Where is our Main Stream Media Coverage of fine soldiers like these? And I'm sorry -- just reading a list of names (in order to further stress the sheer number of wounded or killed) doesn't count. When did the MSM forget thet it is the TERRORISTS that are the bad guys and not our soldiers at GITMO or anywhere else?

Sorry to digress. The article on Soldiers Chapel continues:

The edifice is designed to honor the sacrifices of America's military men. Story
made sure of that when he wrote the charter. A stained glass window, designed by a 163rd veteran, Sgt. Jack C. Gunter, depicts a wounded soldier lying on a
tropical beach, reaching out for the hand of God. Outside the front door stands
a memorial plaque, listing the scores of 163rd members from Montana who died in the war. "Those immortal soldiers of the 163rd Infantry who, with courage
and devotion, died in pain defending their country and the cause of freedom for
all men," is how the plaque describes them.

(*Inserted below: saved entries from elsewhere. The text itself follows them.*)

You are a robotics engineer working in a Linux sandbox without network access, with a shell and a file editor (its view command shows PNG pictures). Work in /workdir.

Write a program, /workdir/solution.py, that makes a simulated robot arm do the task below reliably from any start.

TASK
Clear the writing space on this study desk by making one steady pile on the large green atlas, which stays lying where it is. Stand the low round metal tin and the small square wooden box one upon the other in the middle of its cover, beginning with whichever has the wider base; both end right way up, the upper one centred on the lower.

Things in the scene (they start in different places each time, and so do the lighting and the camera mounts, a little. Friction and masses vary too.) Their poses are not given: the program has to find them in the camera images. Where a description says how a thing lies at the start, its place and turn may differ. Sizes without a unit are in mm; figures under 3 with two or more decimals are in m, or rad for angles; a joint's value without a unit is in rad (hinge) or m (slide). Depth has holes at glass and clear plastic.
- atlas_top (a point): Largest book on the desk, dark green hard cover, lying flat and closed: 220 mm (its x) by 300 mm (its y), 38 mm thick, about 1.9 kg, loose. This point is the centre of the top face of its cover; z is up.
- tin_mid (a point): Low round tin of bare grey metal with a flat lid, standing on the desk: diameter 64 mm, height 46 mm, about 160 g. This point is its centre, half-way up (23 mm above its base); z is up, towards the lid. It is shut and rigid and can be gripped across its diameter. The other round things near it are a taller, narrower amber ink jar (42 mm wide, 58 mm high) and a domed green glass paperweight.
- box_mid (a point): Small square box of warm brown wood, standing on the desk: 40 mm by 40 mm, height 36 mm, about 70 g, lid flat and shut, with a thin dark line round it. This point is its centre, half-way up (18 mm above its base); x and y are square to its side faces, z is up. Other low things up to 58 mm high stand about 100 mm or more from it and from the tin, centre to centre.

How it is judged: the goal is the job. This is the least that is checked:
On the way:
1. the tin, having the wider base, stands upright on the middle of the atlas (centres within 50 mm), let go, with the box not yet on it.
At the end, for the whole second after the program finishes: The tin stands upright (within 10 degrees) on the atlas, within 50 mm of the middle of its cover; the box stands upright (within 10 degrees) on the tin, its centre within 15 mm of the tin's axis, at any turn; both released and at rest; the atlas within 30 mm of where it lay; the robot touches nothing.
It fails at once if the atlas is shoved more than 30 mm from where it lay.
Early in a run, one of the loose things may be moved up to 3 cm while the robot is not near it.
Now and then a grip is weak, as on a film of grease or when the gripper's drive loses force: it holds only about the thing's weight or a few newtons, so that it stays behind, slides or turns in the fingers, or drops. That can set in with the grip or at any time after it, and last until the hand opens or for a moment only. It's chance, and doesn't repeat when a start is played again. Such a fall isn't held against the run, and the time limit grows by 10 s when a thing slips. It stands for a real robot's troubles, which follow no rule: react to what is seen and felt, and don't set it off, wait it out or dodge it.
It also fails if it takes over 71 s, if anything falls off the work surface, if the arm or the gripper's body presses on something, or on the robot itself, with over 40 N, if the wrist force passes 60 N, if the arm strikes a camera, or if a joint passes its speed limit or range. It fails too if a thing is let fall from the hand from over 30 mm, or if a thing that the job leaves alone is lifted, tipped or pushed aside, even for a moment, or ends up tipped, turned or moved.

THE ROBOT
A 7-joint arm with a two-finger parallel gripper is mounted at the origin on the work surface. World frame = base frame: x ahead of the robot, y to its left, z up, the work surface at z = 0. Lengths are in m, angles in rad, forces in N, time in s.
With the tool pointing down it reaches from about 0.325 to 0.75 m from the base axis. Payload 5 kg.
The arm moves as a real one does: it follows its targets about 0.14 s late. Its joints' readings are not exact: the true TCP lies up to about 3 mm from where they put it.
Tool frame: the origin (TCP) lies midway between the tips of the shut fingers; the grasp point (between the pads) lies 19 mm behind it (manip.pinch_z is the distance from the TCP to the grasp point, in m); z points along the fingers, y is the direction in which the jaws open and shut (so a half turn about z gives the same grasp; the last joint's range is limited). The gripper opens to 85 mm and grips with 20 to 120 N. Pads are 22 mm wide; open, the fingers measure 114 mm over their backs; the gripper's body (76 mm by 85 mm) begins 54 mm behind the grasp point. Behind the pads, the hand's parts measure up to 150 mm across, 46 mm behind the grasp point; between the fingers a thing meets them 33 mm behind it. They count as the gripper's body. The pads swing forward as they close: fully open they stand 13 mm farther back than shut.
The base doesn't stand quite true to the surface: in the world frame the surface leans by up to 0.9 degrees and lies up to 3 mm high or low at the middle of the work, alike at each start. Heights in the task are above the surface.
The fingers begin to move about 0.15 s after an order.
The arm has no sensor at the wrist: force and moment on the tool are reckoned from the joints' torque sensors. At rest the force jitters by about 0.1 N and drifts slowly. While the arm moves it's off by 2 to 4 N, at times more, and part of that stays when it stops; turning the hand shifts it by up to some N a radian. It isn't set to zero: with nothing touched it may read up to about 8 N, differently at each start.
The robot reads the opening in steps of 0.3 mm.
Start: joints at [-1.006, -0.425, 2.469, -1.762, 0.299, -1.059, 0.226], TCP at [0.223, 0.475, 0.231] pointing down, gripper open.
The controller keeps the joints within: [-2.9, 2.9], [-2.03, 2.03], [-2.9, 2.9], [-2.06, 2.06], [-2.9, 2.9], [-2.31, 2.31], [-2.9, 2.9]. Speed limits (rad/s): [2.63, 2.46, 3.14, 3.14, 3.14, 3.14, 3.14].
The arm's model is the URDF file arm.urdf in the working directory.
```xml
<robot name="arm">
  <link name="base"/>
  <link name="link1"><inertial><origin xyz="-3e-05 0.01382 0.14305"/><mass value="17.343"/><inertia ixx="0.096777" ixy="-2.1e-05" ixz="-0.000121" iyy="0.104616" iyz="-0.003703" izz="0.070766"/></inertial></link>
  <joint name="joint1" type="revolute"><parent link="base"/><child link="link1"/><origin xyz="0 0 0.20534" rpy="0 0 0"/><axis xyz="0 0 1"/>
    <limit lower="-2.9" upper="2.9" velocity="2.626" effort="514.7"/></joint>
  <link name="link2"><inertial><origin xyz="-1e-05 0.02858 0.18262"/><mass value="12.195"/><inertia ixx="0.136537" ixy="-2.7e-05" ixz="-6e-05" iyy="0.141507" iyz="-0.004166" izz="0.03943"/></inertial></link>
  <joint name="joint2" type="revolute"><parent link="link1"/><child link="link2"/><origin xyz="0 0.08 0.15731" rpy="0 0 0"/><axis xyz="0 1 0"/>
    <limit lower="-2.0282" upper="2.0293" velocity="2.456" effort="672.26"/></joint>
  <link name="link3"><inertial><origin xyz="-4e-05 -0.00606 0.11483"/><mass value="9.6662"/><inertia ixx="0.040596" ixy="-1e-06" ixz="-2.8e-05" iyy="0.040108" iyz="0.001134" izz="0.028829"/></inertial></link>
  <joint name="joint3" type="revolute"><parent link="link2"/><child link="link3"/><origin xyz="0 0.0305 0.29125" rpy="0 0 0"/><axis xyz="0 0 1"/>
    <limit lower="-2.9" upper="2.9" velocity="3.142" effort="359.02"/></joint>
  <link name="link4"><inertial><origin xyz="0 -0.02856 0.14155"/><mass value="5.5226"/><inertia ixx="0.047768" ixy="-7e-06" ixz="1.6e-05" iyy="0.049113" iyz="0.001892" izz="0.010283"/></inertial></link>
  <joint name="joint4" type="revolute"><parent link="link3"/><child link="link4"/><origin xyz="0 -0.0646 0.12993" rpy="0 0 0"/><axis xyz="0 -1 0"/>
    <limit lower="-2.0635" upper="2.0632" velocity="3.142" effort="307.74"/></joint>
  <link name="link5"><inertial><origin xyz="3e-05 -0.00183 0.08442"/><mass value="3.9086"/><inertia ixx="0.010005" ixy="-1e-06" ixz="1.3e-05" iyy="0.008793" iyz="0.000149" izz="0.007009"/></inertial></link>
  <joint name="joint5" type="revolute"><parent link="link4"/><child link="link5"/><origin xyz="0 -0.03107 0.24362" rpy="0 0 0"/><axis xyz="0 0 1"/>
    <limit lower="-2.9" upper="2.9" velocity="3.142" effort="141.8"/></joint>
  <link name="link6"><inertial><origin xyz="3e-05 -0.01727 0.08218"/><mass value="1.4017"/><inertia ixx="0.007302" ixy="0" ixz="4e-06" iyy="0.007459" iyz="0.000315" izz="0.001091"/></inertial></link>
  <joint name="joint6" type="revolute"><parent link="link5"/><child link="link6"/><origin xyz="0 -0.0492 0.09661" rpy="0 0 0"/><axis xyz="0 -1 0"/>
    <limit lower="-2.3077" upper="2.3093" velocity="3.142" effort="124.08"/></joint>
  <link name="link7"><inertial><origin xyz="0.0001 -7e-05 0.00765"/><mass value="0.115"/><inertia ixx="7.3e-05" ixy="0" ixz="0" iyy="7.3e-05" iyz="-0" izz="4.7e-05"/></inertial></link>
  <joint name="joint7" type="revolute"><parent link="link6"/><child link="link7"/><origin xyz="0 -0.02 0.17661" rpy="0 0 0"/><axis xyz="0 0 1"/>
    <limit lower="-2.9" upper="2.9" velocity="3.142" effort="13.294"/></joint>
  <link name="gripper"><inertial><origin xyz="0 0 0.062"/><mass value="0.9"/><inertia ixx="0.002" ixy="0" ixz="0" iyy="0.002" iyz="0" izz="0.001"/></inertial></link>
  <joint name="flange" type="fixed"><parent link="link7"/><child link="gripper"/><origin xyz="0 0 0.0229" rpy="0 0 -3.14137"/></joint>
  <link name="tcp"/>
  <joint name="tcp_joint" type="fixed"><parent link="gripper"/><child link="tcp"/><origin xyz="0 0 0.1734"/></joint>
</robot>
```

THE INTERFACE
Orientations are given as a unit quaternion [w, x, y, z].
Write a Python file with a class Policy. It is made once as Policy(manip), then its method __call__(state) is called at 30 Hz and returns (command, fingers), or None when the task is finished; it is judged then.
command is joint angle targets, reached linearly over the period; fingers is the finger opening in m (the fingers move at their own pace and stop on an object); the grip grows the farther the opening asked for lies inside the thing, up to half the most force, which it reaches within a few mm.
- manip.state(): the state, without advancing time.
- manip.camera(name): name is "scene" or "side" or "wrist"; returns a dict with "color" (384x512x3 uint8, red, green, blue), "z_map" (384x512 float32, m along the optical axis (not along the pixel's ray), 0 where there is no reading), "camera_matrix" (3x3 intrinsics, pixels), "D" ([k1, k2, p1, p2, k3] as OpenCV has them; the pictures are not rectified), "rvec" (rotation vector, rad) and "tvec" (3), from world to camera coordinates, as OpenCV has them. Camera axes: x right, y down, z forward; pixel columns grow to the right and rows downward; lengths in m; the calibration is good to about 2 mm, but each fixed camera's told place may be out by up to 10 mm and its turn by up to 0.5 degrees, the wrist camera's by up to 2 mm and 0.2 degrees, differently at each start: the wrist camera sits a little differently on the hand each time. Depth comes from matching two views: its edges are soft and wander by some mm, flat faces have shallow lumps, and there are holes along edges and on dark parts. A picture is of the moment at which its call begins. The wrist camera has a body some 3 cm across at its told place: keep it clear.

The church is nondenominational, with pastors from a variety of regional churches leading services during the summer and fall. This, too, is in keeping with Story's wishes, although he took pains to "preserve the quality of religion." A 1955 letter he wrote outlining his plans called for avoiding "splinter sects, itinerant prophets, hillbilly Bible thumpers and the self-anointed." He also urged the exclusion of "groups which harbor conscientious objectors or refuse to salute the flag."
Giving them access to the church, he said, "would be a grave affront to the memory of those to whom the chapel will be dedicated."


All sacrifice time, some sacrifice health, and others sacrifice all. And I thank all of them for having the courage to volunteer themselves in order to keep our homeland safe and promote freedom and democracy in places those ideas seemed impossible to achieve. May they all feel the peace that I have felt sitting in a pew looking west onto Lone Mountain. A peace granted me by other brave soldiers. Thank you.